А тут еще озадачил Глинку первый концертист Большого театра господин Бем. После рождественских каникул Глинка не бывал на уроках, а когда явился, господин Бем не произнес ни одного из своих обычных приветствий.
– – Здоровы ли вы, господин Бем?
– Но можно ли быть теперь здоровым? – в растерянности отвечал первый концертист. – О, ma pauvre Françe, ma pauvre Françe![33]
В руках у господина Бема была все та же дипломатическая газета «Журналь де Сан-Петерсбург», и старик горестно указывал на сообщения из Парижа.
– Ах да, Лувель! – догадался Глинка. – Есть что-нибудь новое, господин Бем?
Вместо ответа учитель в ужасе поднял руки:
– Mon dieu! Каких новостей вы еще хотите?!

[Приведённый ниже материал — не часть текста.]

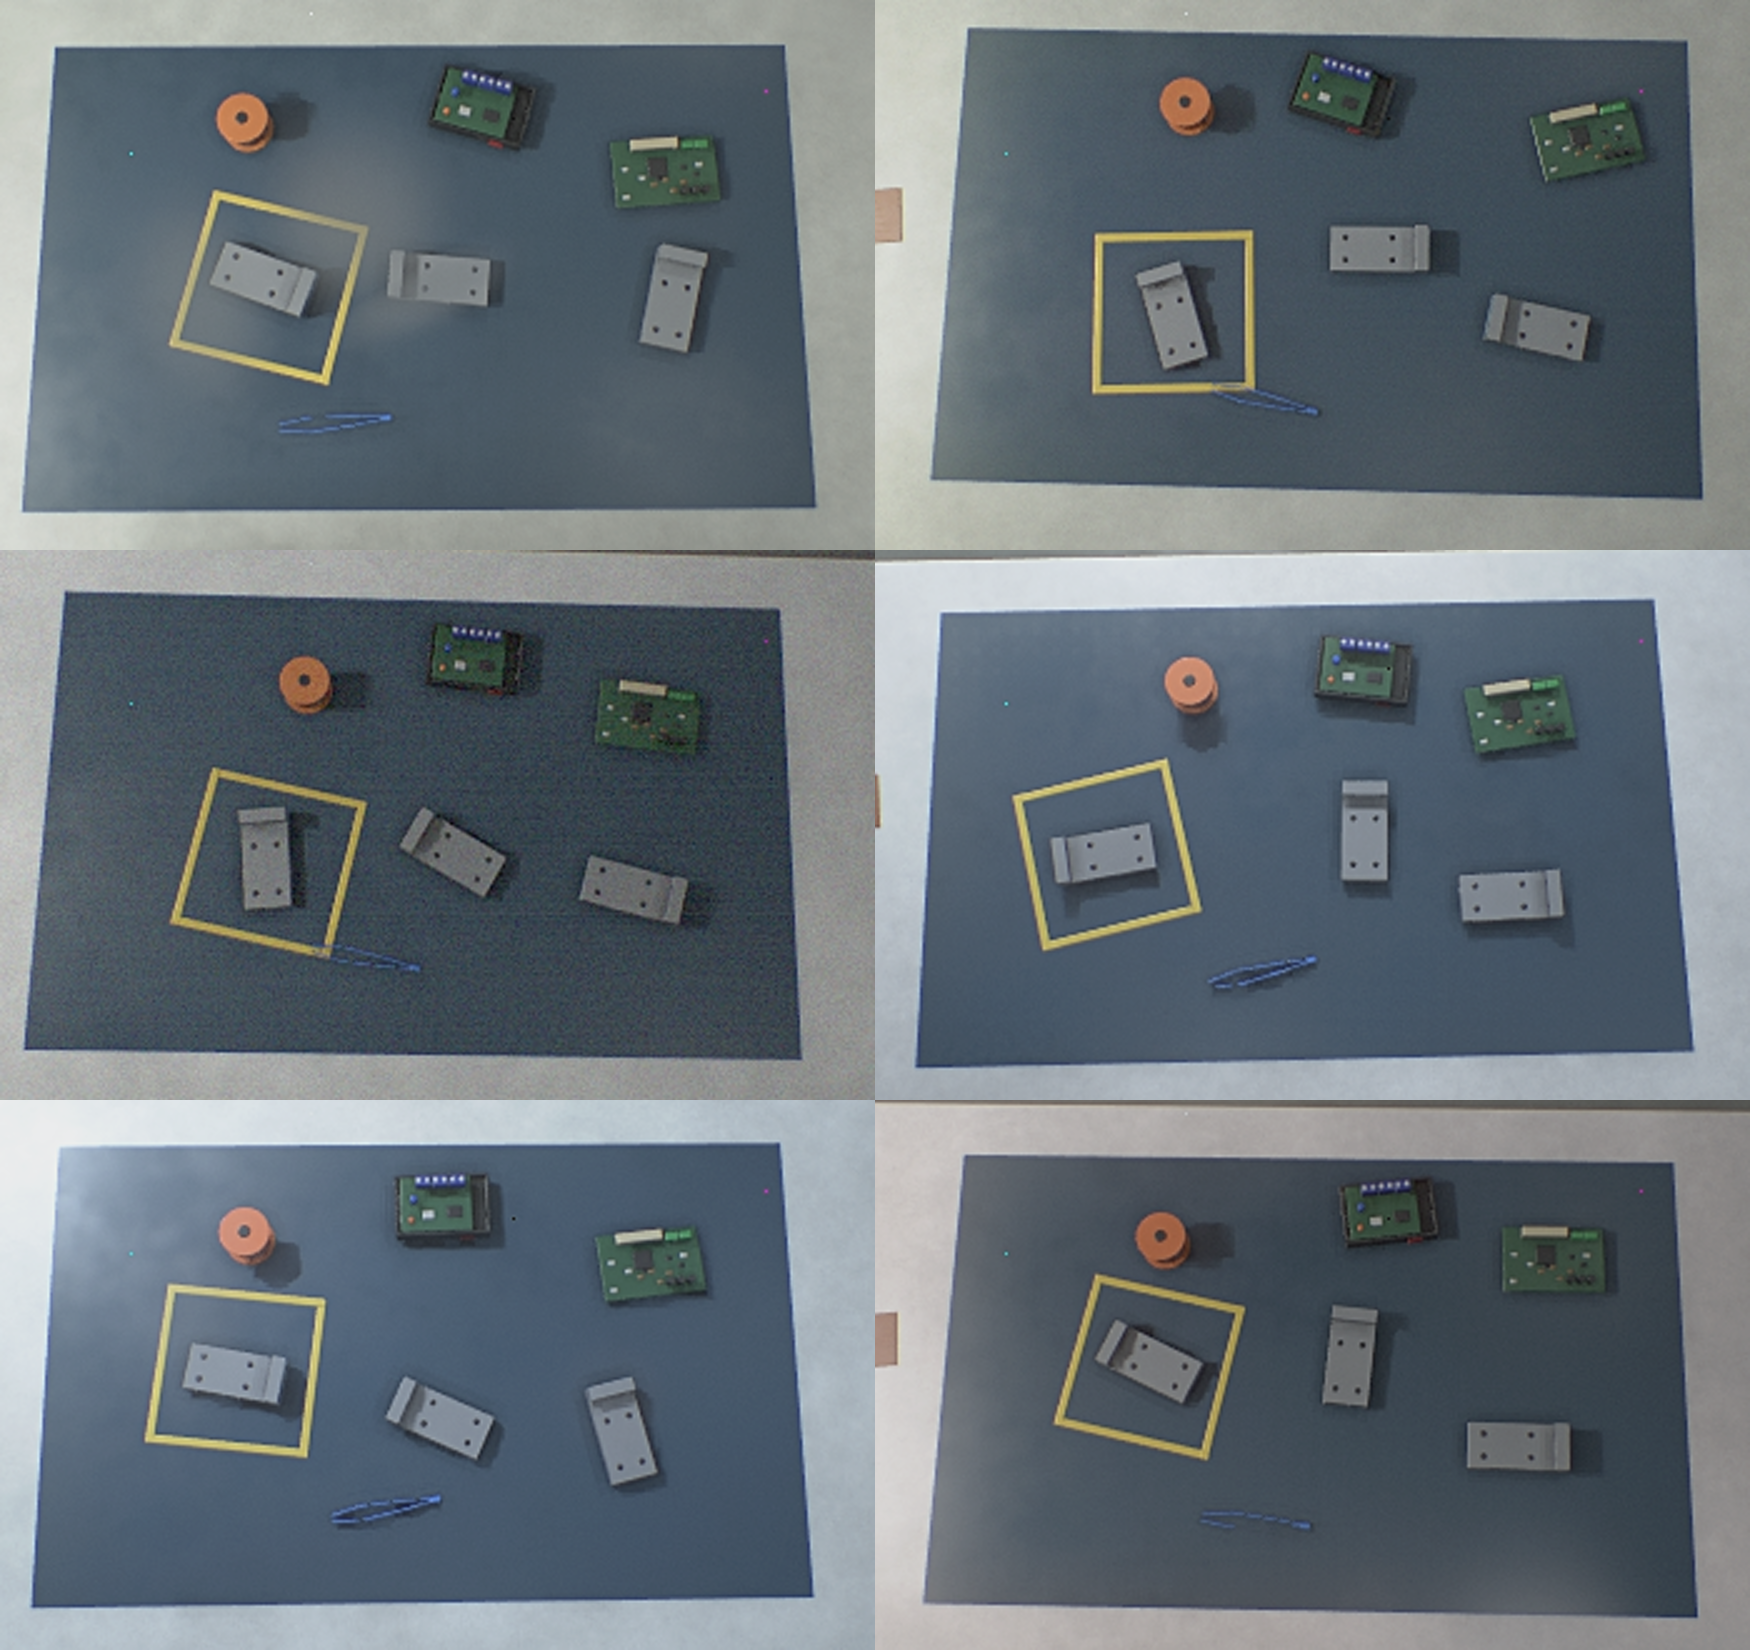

Но новостей и в самом деле не было. С того дня, как петербургские газеты сообщили, что седельник Лувель кинжалом поразил в Париже племянника французского короля, говорилось только о том, что седельник не проявлял на допросах ни малейшего раскаяния.
Господин Бем подошел к печке, чтобы отогреть дрожащие руки: давно ли так пышно цвели во Франции лилии Бурбонов?
– Но, – сказал господин Бем, отогревшись, – все это не имеет никакого отношения к музыке… Commençons, monsier![34]
Ученик вынул скрипку из футляра и, натирая смычок, подумал: «А что если бы рассказать господину Бему о происшествиях в Петербурге?»
В то самое время, как пришли первые известия о Лувеле, Лев Пушкин таинственно сообщил однокашникам:
– Саша добыл портрет Лувеля, показывал его в театре с собственноручной подписью: «Урок царям». – Левушка вскидывал голову и мечтательно заключал: – Вот, поди, перепугались, плешивые!..
Задумавшись, Глинка все еще натирал смычок.
– Mais commençons donc![35] – торопил учитель.
Урок начался. Но, видимо, так и не мог вернуться к музыке господин Бем. На сей раз он ничего не обещал ученику, даже второй скрипки в оркестре.